High rod load capability is a must for pumps to endure the forces created at such high horsepower, Williams describes. “Where a typical 2,500 horsepower pump may have a max rod load capacity between 200,000 and 220,000 pounds, the high-horsepower pumps can withstand 395,000 lbs,” he says. “That capability comes from thicker, heavier materials.”

While high-horsepower pumps can be powered electrically, Williams predicts that most will be driven mechanically. “Using aeroderivative natural gas-powered turbines to drive the pumps eliminates the need for an electric motor or variable frequency drives,” he explains. “Instead, the turbines on each trailer transfer power to the pump through a multispeed transmission.”

New hydraulic fracturing fleets often use higher-horsepower pumps to streamline maintenance, shrink site footprints and ease operations, ShalePumps LLC observes. To minimize fuel costs and emissions, many of these pumps are powered by aeroderivative turbines that run on natural gas.

The simpler design translates into lower costs, Williams reports. “We can field a fleet of 7,000 horsepower units powered by mechanical drives for almost the same price as a fleet of new conventional Tier IV 2,500 horsepower units,” he clarifies. “The high-horsepower, direct-drive fleets can shave as much as $10 million or $15 million off the cost to build a natural gas-powered fleet.”

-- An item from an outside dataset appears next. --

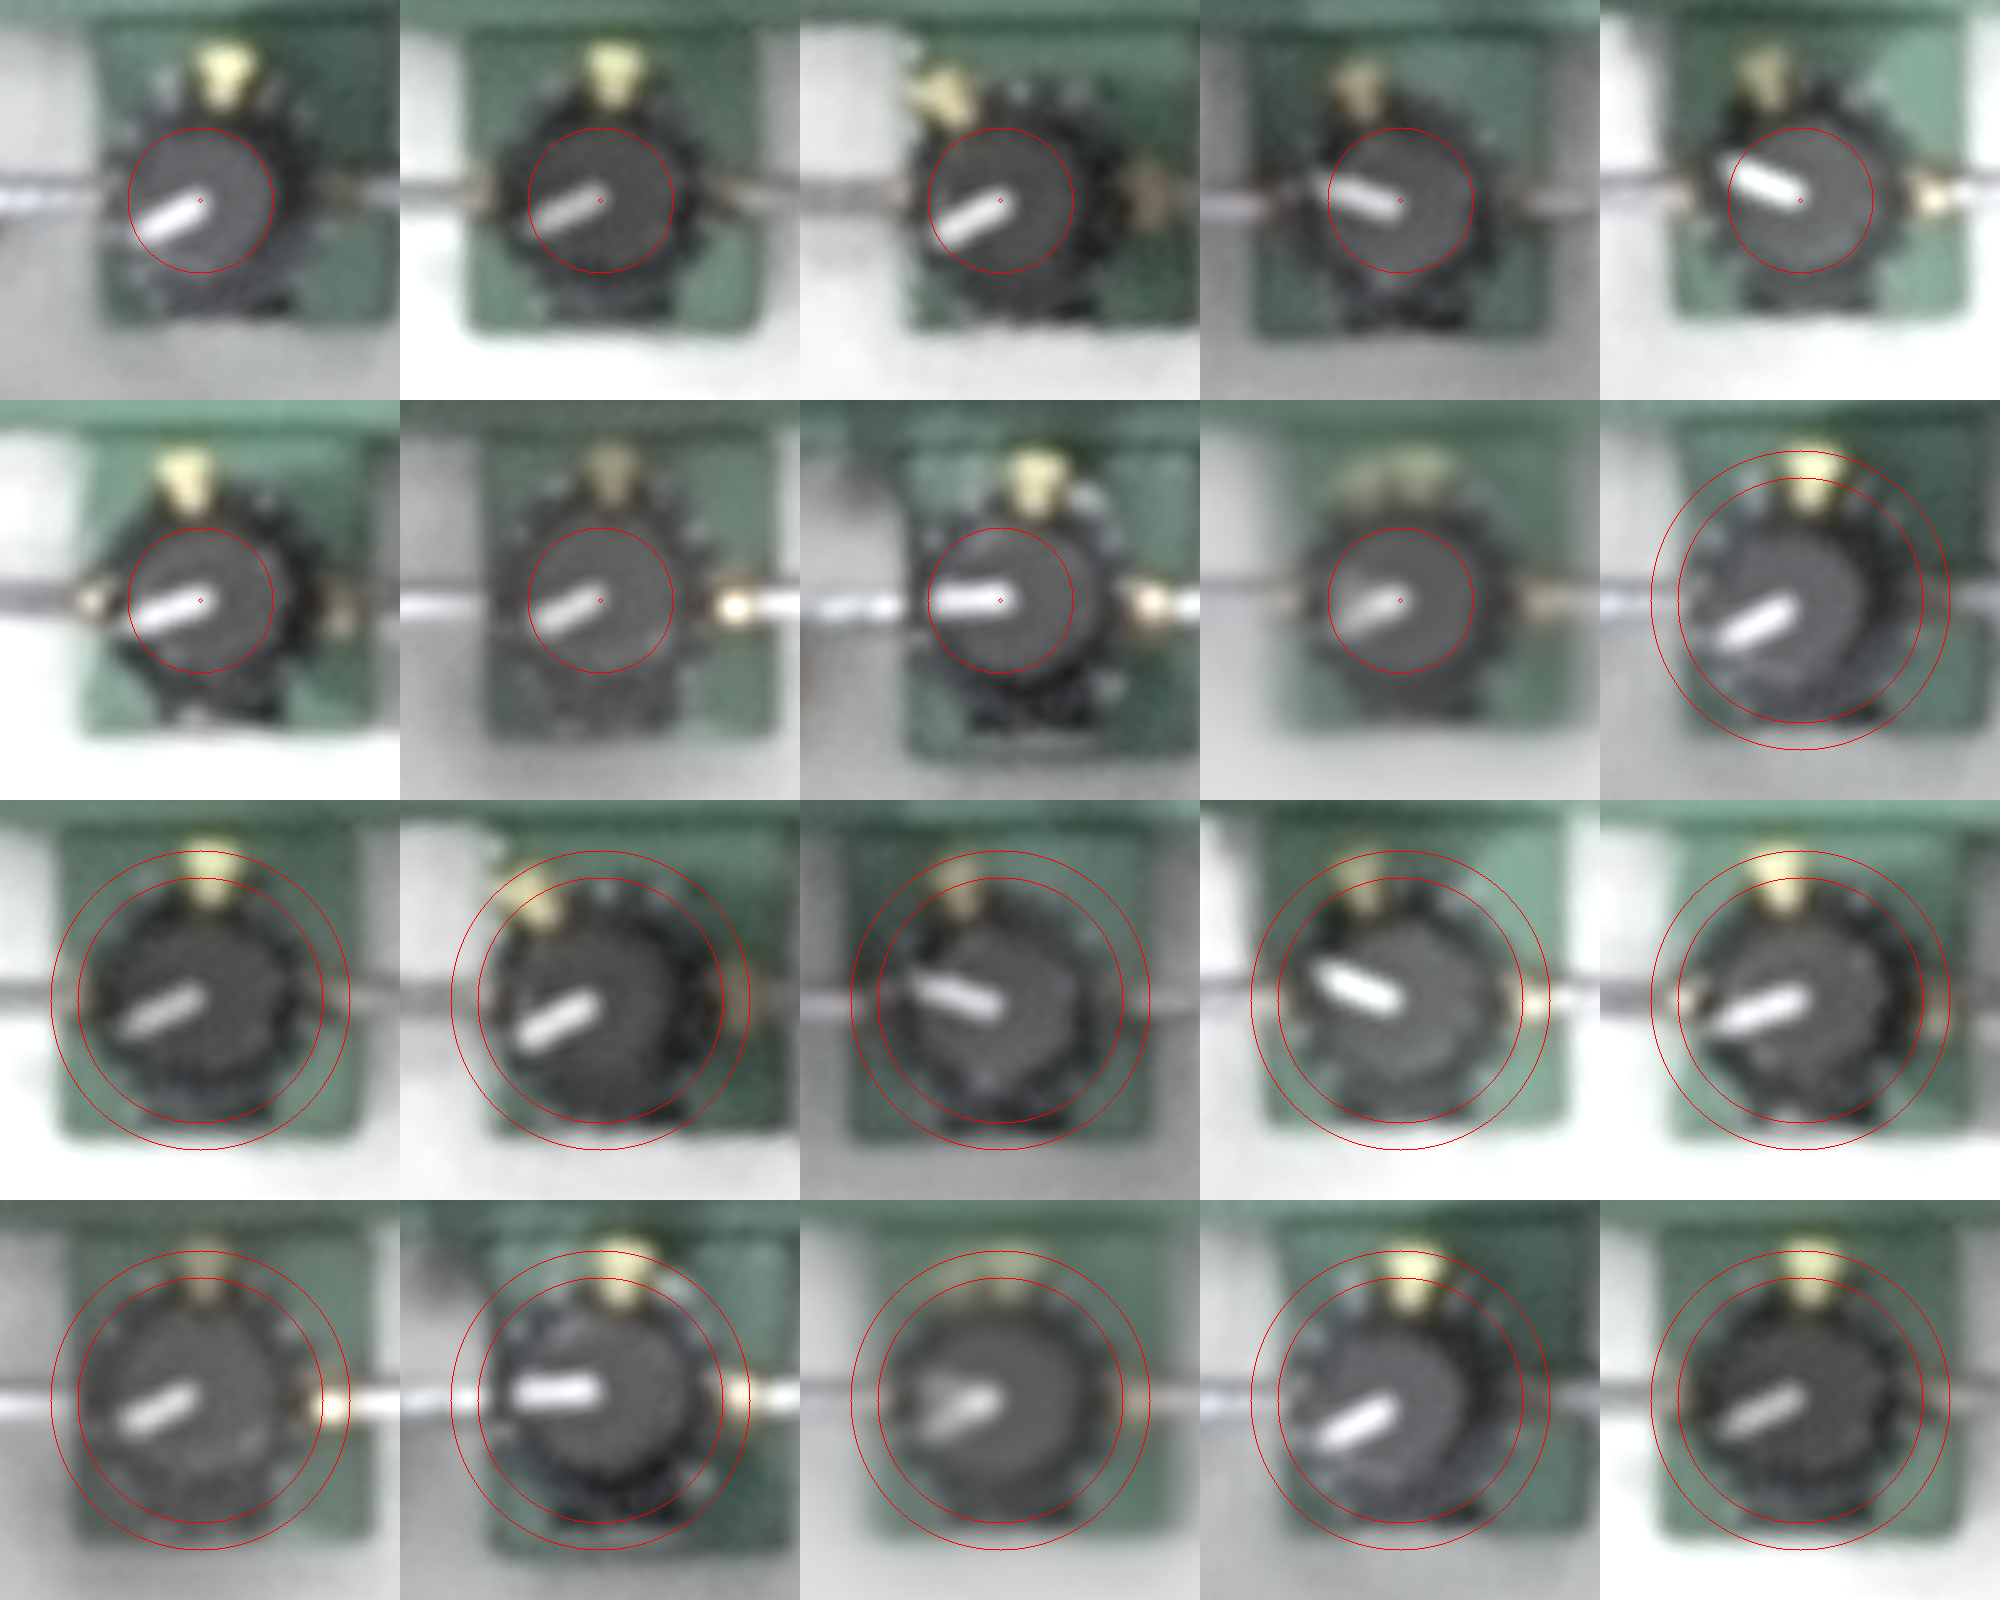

Horsepower density is key, Williams says. “With 5,000 horsepower pumps driven by turbines, the cost for each horsepower may be 15%-20% higher than for a conventional 2,500 horsepower Tier IV fleet,” he contrasts. “As the pumps’ horsepower goes up, the cost per horsepower falls into line with that of conventional fleets. These savings are why we see high-horsepower pumps connected to aeroderivative turbines as the most likely path forward.”

Turbines’ Virtues

According to Williams, direct-drive fleets’ virtues have been validated independently by a study presented at the 2021 DUG East conference. During the study, the emissions testing firm Air Hygiene International Inc. and West Virginia University’s Center for Alternative Fuels, Engines and Emissions quantified the emissions associated with several fleet types. “Ultimately, the study concluded that direct-drive turbines were the most efficient way to power fleets from both an emission and cost perspective,” Williams summarizes.

The aeroderivative turbines are extremely reliable, he assures. “Conservative estimates put their lives between 60,000 and 70,000 hours, about three times the life expectancy of a typical piston-drive diesel engine,” he reports. “The turbines are new to the oil and gas industry, so no one has run them that long yet. However, some of the aircraft engines on which they are based have logged more than 100,000 hours.”

Like all mechanical drives, the turbines’ output will vary based on environmental conditions, Williams says. For turbines, one of the biggest factors is the amount of oxygen in the intake air, which declines at higher elevations and temperatures. “During summer in West Texas, a hot area that is well above sea level, the twin turbines on each trailer may top out at 7,200 or 7,300 horsepower,” he calculates. “During winter, when the air is cold and dense, the turbines’ output can jump to 8,600 or 8,800 horsepower, which should allow pumps to achieve higher rates.”

To limit fuel consumption and emissions, the aeroderivative turbines can be turned off as needed, Williams says. “There is no need to conduct a lock out and tag out inspection when they are shut off or turned on. In fact, the turbine can turn back on 20 seconds after shutdown and hit full power within a minute.”